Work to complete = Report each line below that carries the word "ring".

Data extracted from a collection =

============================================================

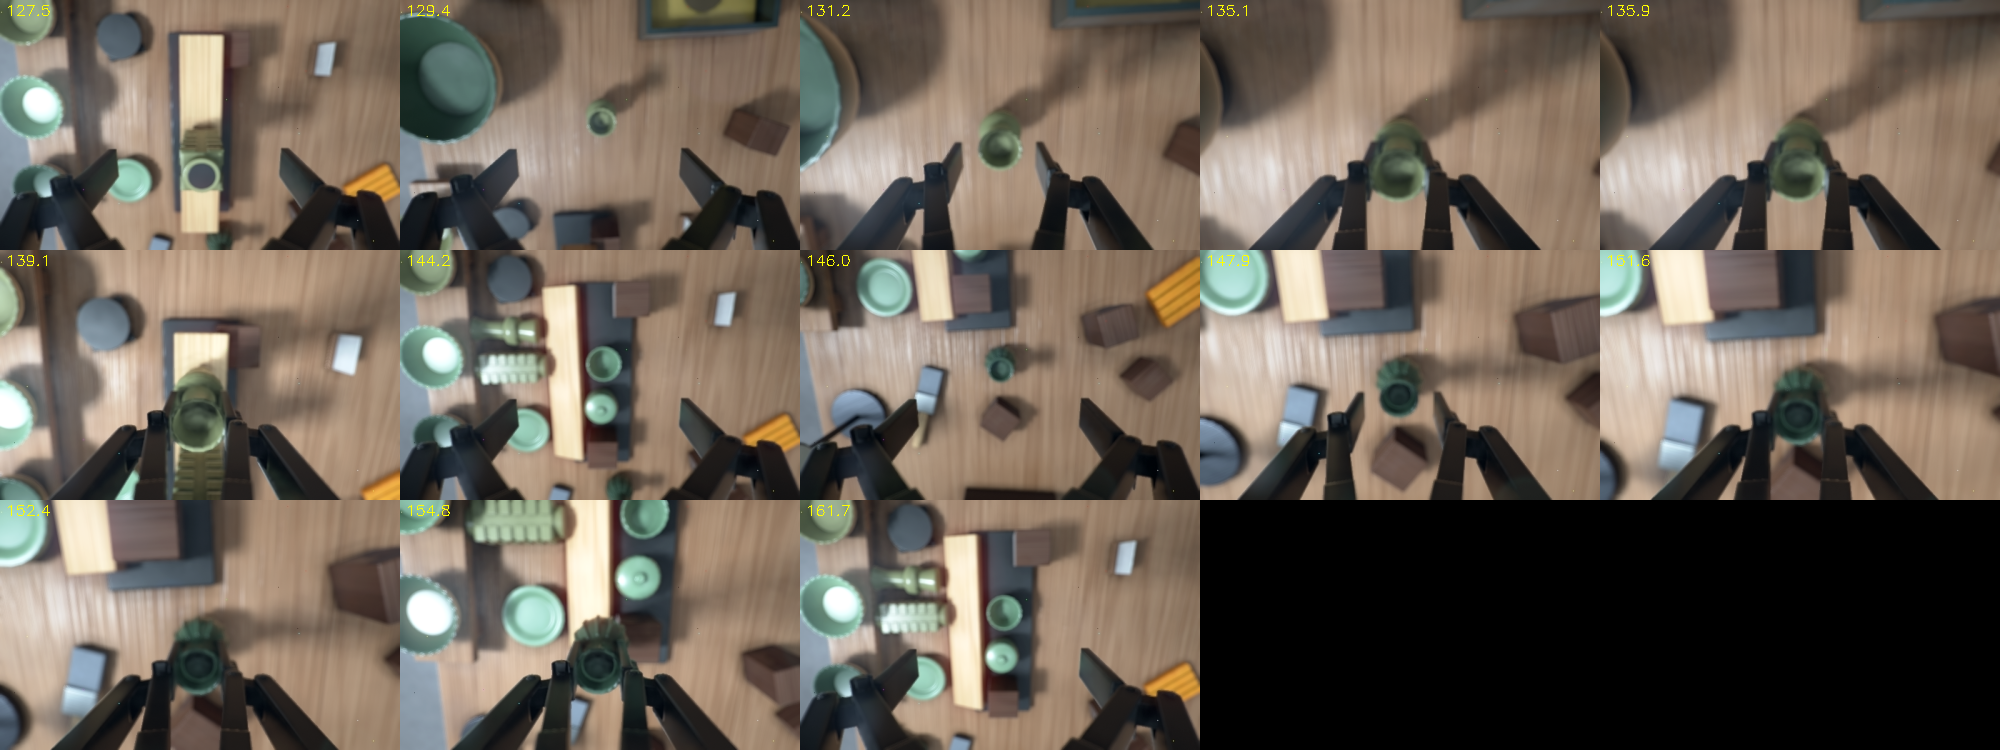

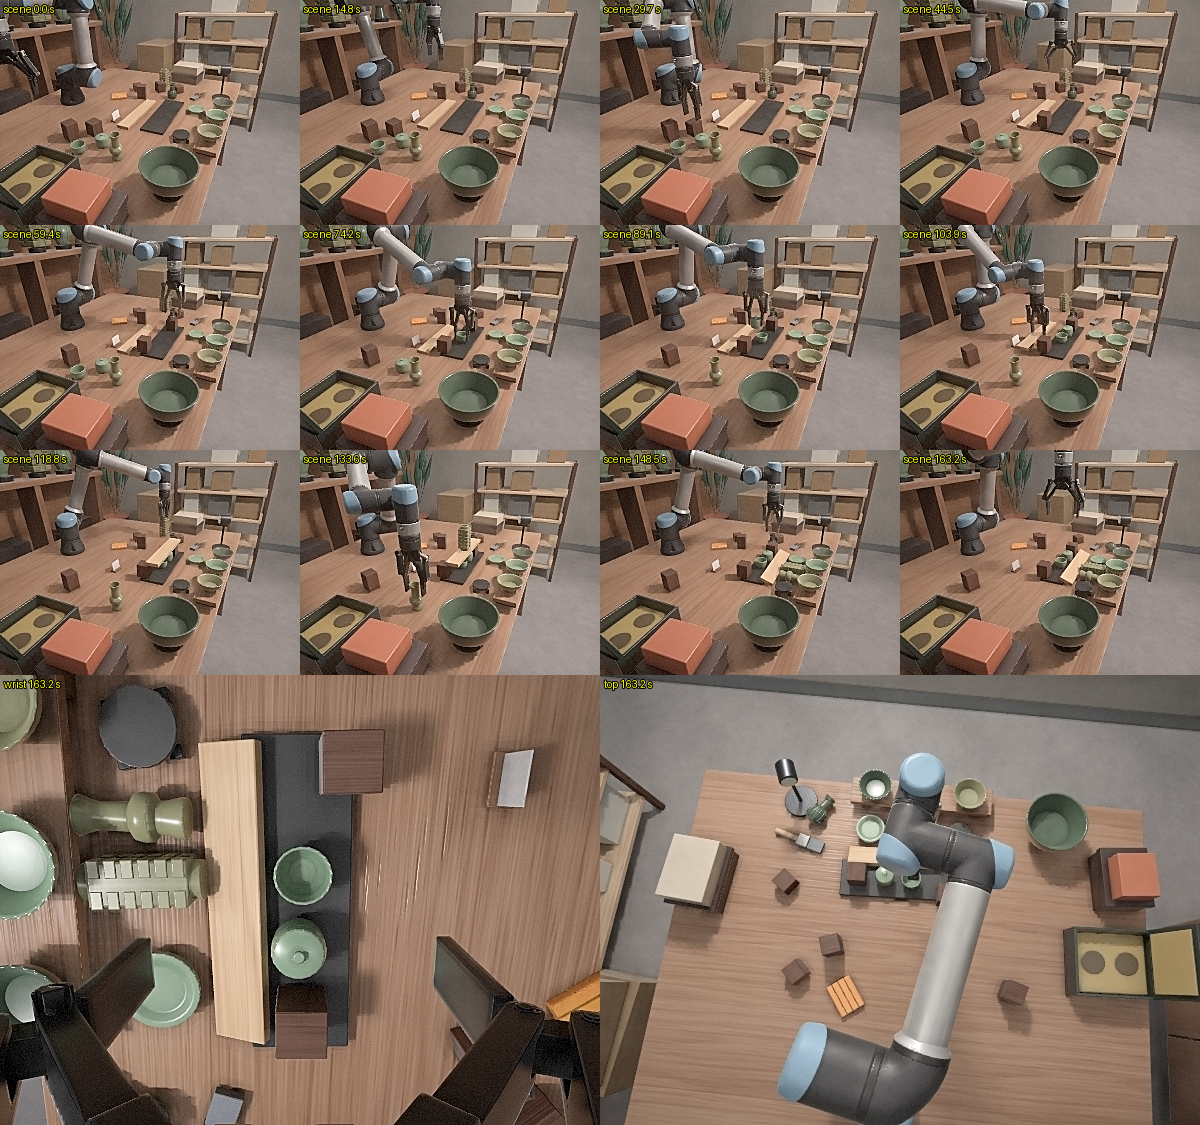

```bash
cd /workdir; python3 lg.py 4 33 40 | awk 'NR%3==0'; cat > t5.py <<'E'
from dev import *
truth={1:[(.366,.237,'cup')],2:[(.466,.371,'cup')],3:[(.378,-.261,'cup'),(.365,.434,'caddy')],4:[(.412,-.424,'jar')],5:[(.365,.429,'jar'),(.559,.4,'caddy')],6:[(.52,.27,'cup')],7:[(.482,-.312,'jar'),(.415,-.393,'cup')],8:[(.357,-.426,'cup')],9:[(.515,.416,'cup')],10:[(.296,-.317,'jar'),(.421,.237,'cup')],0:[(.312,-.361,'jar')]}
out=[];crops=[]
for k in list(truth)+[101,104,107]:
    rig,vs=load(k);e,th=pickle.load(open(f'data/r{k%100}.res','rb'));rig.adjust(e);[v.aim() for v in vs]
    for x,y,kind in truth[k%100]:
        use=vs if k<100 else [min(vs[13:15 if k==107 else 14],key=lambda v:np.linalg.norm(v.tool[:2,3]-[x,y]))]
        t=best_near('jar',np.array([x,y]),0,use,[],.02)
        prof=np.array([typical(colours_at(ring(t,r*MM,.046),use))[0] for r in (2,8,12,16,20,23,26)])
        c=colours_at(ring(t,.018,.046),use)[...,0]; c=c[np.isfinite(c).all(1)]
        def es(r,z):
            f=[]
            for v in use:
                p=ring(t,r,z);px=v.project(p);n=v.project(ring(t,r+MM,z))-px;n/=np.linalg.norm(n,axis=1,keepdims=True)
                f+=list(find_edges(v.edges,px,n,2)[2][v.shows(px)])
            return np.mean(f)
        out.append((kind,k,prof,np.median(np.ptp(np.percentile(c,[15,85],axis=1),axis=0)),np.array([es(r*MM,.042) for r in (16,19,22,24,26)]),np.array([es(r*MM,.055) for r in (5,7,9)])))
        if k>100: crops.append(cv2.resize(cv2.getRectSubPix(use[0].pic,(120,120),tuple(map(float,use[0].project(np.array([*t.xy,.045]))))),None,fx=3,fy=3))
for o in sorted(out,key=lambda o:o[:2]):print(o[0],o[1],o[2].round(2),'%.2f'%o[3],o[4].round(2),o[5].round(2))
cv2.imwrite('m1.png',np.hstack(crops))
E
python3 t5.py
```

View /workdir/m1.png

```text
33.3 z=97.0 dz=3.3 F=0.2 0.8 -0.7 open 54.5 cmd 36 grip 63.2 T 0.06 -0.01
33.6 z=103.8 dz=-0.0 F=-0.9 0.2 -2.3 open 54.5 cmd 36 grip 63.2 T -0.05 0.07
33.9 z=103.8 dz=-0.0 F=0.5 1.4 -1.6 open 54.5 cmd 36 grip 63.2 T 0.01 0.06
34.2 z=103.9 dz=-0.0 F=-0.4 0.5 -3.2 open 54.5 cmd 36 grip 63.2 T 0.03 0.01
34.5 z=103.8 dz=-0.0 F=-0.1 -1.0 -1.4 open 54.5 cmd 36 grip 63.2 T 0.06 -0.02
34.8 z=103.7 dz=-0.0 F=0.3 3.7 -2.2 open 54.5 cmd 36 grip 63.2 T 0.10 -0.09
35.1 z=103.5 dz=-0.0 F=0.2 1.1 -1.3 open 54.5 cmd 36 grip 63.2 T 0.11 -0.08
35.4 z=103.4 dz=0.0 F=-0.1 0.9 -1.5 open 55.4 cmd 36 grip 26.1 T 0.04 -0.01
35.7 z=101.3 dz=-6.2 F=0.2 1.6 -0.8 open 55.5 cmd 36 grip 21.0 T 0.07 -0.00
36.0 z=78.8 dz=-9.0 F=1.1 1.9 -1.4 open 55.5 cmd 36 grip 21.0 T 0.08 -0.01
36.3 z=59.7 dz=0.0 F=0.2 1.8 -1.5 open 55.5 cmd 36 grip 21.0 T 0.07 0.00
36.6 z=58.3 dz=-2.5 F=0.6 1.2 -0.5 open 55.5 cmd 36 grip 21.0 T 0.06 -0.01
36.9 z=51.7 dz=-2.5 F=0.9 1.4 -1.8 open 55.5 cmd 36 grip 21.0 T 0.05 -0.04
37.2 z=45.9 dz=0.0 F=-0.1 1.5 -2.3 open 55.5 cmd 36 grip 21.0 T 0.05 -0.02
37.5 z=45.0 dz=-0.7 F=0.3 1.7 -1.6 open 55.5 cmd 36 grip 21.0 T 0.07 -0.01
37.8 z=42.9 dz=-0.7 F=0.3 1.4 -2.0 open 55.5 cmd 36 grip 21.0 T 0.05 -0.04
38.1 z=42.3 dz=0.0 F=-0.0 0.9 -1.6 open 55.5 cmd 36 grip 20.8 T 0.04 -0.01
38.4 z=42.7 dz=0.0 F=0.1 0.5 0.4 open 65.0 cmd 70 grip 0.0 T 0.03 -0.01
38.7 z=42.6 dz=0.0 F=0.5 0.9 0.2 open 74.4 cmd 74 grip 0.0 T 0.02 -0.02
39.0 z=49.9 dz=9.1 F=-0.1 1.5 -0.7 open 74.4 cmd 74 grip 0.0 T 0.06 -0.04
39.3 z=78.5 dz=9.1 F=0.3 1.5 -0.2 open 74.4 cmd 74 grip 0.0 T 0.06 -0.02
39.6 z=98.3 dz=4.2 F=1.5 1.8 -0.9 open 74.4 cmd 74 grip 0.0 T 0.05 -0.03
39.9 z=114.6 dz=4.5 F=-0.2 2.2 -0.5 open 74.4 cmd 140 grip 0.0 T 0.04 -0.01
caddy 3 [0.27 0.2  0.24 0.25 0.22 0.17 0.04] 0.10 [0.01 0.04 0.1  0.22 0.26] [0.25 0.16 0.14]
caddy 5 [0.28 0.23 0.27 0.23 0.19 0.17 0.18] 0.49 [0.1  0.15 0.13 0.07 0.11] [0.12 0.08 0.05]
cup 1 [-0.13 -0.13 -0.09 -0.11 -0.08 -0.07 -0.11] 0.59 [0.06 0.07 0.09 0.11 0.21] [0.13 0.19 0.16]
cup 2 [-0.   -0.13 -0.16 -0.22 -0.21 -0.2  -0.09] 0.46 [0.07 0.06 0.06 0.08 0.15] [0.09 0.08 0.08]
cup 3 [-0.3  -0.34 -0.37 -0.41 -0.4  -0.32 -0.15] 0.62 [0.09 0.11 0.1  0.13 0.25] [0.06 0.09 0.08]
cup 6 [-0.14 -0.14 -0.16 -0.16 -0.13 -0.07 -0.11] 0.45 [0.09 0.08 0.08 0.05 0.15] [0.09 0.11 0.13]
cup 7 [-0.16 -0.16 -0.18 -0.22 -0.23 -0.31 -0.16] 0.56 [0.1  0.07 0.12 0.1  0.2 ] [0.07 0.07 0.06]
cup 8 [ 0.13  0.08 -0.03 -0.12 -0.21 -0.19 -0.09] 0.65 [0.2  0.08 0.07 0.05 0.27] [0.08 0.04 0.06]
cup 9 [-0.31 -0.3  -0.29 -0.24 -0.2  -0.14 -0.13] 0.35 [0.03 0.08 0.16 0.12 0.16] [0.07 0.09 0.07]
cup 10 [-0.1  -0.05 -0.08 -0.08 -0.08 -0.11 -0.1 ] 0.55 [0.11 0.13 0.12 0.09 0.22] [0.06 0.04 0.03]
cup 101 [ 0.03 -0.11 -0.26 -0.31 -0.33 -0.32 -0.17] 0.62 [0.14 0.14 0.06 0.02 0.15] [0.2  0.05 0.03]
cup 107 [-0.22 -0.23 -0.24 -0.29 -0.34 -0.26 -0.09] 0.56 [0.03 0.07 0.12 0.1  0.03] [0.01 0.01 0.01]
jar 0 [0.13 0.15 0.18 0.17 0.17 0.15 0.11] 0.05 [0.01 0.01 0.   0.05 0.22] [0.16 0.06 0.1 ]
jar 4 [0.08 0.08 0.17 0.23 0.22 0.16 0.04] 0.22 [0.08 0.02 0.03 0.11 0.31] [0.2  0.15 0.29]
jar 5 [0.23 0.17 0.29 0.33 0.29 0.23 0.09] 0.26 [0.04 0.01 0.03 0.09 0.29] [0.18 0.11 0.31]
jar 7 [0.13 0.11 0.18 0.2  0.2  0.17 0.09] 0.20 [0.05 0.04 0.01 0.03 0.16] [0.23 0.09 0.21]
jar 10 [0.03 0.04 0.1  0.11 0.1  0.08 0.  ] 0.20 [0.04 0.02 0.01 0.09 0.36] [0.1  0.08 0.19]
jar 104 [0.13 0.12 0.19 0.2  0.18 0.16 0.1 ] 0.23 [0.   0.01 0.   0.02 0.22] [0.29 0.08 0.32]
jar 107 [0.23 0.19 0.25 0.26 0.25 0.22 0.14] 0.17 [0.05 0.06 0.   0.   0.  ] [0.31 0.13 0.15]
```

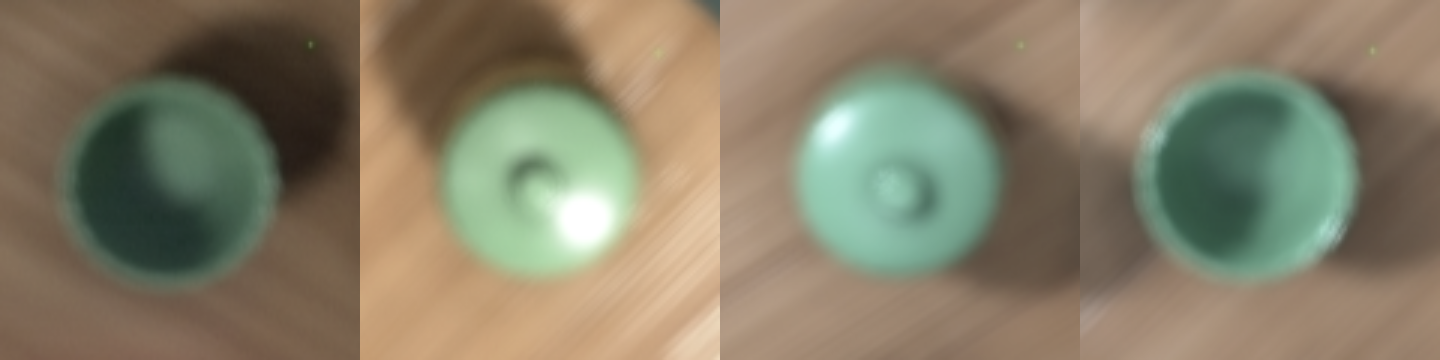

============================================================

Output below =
        prof=np.array([typical(colours_at(ring(t,r*MM,.046),use))[0] for r in (2,8,12,16,20,23,26)])
        c=colours_at(ring(t,.018,.046),use)[...,0]; c=c[np.isfinite(c).all(1)]
                p=ring(t,r,z);px=v.project(p);n=v.project(ring(t,r+MM,z))-px;n/=np.linalg.norm(n,axis=1,keepdims=True)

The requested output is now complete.